Martin Rinkart was a Lutheran pastor in the walled city of Eilenberg, Germany, during the Thirty Years War. He helped with refugees and stayed when other pastors died or fled. When the city was overrun by the armies of the Austrians and Swedes, the latter demanded a heavy levy and Martin Rinkart pleaded in vain for the people not to have to pay it. So he called to his friends to pray and sing on their knees. The general of the occupation army was so moved that he cut the levy to a twentieth of the original sum. The hymn below began as a family grace and was sung as a national thanksgiving for the end of the war.

There are many who show the love of God to the increasing numbers of refugees and asylum seekers who are crossing the English Channel in flimsy dingys and boats. Thank goodness for the authorities, charities and churches that provide immediate food, shelter and help to arrange accommodation and plans for the future. Often these people have members of their family in the UK. Jesus himself, of course, was a refugee, taken from Israel to Egypt to escape from Herod and I wonder how he and his parents were treated? I admit that I have frequently turned the other way from the person on the street who is not necessarily wanting money, but perhaps just someone with whom to talk or to listen. Perhaps I am late, tired, etc, etc, the excuses are there. I then think what if it was me!

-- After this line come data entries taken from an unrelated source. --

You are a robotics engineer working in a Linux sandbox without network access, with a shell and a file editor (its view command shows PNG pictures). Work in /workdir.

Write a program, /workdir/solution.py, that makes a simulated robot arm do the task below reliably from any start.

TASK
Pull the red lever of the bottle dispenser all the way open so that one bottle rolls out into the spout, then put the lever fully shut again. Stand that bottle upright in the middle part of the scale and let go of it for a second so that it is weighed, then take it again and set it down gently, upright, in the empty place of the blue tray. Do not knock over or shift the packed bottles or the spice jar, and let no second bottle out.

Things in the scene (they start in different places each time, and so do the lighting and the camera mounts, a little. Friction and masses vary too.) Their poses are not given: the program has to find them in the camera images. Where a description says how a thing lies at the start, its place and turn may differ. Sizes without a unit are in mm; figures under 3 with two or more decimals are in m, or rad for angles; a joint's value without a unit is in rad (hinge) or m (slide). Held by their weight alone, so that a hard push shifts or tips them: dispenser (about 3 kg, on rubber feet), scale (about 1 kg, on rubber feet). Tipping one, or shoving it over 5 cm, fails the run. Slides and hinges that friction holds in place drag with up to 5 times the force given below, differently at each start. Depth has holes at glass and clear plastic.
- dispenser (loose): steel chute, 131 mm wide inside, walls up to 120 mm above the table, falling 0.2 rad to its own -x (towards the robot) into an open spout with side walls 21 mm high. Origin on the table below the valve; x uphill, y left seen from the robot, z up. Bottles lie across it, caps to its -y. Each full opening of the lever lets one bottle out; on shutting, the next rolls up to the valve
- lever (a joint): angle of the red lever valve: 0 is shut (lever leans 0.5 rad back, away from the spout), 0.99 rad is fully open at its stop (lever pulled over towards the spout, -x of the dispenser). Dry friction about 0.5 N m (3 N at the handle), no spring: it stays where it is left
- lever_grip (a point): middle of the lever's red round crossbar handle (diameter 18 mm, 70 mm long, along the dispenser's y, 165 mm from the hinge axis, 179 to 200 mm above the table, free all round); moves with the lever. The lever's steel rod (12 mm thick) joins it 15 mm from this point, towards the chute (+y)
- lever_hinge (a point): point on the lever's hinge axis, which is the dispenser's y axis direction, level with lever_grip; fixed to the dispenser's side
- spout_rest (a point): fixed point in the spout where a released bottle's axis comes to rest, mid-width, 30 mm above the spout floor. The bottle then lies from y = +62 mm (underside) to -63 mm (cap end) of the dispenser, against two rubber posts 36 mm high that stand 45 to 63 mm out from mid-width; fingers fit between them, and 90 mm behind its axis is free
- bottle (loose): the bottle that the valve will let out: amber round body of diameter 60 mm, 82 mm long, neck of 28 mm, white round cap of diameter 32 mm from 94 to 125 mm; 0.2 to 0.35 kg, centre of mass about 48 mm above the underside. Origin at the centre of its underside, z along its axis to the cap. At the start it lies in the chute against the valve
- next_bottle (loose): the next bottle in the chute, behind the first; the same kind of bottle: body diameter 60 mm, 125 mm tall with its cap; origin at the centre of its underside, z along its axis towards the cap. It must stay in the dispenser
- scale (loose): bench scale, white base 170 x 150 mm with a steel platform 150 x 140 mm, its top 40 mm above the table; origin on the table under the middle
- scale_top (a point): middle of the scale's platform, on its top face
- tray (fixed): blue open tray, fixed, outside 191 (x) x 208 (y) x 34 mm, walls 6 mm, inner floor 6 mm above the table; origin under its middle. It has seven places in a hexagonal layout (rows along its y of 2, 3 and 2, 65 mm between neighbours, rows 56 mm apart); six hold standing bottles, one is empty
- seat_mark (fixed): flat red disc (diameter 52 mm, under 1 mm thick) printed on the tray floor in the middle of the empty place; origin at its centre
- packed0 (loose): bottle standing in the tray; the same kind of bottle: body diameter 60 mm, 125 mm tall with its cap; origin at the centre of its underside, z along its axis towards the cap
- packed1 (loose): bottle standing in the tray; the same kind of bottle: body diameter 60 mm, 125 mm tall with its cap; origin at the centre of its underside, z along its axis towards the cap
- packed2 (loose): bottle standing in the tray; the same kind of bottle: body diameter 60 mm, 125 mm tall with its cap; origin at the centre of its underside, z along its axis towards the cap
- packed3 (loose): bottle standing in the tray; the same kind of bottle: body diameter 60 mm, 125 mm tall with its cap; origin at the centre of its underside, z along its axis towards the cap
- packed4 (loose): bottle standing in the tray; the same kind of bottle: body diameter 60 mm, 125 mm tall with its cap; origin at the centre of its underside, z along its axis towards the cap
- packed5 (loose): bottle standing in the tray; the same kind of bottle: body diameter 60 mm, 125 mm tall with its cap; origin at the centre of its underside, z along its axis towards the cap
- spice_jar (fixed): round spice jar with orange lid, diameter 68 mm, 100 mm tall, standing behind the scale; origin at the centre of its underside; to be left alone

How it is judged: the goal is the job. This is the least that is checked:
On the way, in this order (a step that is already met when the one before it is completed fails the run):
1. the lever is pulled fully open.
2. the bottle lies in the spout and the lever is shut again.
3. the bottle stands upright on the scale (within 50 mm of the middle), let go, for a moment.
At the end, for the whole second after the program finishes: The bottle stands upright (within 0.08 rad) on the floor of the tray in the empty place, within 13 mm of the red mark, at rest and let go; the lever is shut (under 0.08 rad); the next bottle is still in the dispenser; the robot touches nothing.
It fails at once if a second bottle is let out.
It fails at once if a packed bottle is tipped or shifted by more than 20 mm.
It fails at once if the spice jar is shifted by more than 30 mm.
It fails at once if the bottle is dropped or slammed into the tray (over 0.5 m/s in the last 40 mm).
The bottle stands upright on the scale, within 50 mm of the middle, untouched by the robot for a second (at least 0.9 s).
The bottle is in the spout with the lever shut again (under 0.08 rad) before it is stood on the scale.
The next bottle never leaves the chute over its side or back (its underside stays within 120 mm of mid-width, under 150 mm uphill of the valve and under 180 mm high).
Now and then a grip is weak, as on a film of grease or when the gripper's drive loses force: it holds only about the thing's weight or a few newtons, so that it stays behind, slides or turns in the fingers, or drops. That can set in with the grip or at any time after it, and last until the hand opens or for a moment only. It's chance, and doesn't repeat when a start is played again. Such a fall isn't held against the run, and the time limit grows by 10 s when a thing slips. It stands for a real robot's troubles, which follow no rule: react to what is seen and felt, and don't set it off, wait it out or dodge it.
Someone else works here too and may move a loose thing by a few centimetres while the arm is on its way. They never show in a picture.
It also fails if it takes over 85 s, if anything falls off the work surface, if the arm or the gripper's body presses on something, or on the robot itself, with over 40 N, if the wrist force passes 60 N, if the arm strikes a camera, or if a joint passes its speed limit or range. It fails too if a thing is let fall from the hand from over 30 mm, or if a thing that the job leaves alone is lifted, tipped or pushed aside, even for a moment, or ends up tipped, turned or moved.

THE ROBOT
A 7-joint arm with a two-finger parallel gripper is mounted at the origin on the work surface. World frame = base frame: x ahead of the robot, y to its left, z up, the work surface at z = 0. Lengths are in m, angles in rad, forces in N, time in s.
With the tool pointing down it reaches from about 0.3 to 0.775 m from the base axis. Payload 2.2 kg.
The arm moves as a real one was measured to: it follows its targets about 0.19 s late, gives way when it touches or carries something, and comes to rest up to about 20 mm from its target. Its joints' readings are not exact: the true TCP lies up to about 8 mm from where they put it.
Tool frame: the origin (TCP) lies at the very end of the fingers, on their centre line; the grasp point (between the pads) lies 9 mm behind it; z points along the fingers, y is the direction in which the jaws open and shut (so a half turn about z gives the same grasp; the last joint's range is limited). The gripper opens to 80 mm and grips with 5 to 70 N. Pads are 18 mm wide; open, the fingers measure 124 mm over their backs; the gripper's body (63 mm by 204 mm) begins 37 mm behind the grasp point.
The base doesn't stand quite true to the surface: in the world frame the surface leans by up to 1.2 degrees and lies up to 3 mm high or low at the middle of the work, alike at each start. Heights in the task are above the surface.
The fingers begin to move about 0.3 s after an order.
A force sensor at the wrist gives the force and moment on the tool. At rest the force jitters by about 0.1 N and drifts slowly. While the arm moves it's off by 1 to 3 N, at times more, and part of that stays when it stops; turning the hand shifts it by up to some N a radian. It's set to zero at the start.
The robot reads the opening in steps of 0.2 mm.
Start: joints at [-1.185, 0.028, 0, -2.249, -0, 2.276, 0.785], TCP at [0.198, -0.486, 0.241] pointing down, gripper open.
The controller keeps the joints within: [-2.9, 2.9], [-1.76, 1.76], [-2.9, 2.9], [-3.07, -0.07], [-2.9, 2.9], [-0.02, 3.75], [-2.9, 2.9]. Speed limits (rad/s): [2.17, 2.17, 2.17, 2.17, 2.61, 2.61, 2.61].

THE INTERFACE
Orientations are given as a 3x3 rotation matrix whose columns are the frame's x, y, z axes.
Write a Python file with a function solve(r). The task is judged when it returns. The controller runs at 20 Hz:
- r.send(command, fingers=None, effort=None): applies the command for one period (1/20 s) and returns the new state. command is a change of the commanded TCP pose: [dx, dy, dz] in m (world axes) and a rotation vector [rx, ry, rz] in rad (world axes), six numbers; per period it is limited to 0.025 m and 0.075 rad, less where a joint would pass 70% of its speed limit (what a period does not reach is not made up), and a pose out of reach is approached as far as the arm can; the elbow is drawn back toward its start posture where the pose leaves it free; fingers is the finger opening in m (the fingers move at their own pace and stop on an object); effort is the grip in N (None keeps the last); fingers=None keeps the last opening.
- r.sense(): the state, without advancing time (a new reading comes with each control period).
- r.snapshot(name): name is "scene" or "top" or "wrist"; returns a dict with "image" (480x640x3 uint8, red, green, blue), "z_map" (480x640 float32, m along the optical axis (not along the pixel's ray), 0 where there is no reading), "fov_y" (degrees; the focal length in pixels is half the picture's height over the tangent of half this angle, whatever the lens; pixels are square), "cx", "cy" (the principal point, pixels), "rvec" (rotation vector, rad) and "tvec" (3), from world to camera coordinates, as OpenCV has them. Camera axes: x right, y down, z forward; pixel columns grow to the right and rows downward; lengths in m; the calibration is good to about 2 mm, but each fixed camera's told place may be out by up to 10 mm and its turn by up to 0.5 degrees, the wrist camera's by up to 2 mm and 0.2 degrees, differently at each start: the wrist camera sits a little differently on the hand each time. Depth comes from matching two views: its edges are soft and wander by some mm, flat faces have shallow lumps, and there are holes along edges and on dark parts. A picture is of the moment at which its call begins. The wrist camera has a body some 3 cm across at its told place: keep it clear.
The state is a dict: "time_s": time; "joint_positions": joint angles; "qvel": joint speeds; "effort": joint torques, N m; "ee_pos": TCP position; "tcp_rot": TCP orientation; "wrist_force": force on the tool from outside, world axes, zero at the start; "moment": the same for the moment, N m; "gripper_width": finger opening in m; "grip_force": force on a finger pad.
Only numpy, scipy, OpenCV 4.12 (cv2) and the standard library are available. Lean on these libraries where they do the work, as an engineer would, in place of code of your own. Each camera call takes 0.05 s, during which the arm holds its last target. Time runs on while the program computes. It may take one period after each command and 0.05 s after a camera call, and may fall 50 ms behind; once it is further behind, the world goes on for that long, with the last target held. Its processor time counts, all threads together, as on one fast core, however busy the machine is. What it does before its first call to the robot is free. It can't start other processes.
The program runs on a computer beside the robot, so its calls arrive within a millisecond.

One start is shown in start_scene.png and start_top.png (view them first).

In his first letter, John brought me up sharp at 4:7 some of which is quoted above, giving a clear picture of who God was, and is, and will be, and how I should reflect him in my life. Verse 10 says “This is what Love is: it is not that we loved God but that he loved us and sent his Son to be the means by which our sins our forgiven” reminds me of the opening of his gospel, the Word of Life, such beautiful poetry that tugs at me once again.

Now thank we all our God, with hearts and hands and voices,
Who wondrous things have done, in whom his world rejoices;
Who from our mother’s arms hath blessed us on our way,
With countless gifts of love, and still is ours today.

Prayer:

O Lord we pray for all those who have no home to call their own.
We pray for the gangs that exploit them for their own gain,
that they may see the error of their ways.
We pray for the governments around the world as they seek a humanitarian solution.
Help us, show us, move us, in a quest as individuals and as a church,
to welcome all as a friend and neighbour.
In the name of our loving Lord Jesus we ask it. Amen.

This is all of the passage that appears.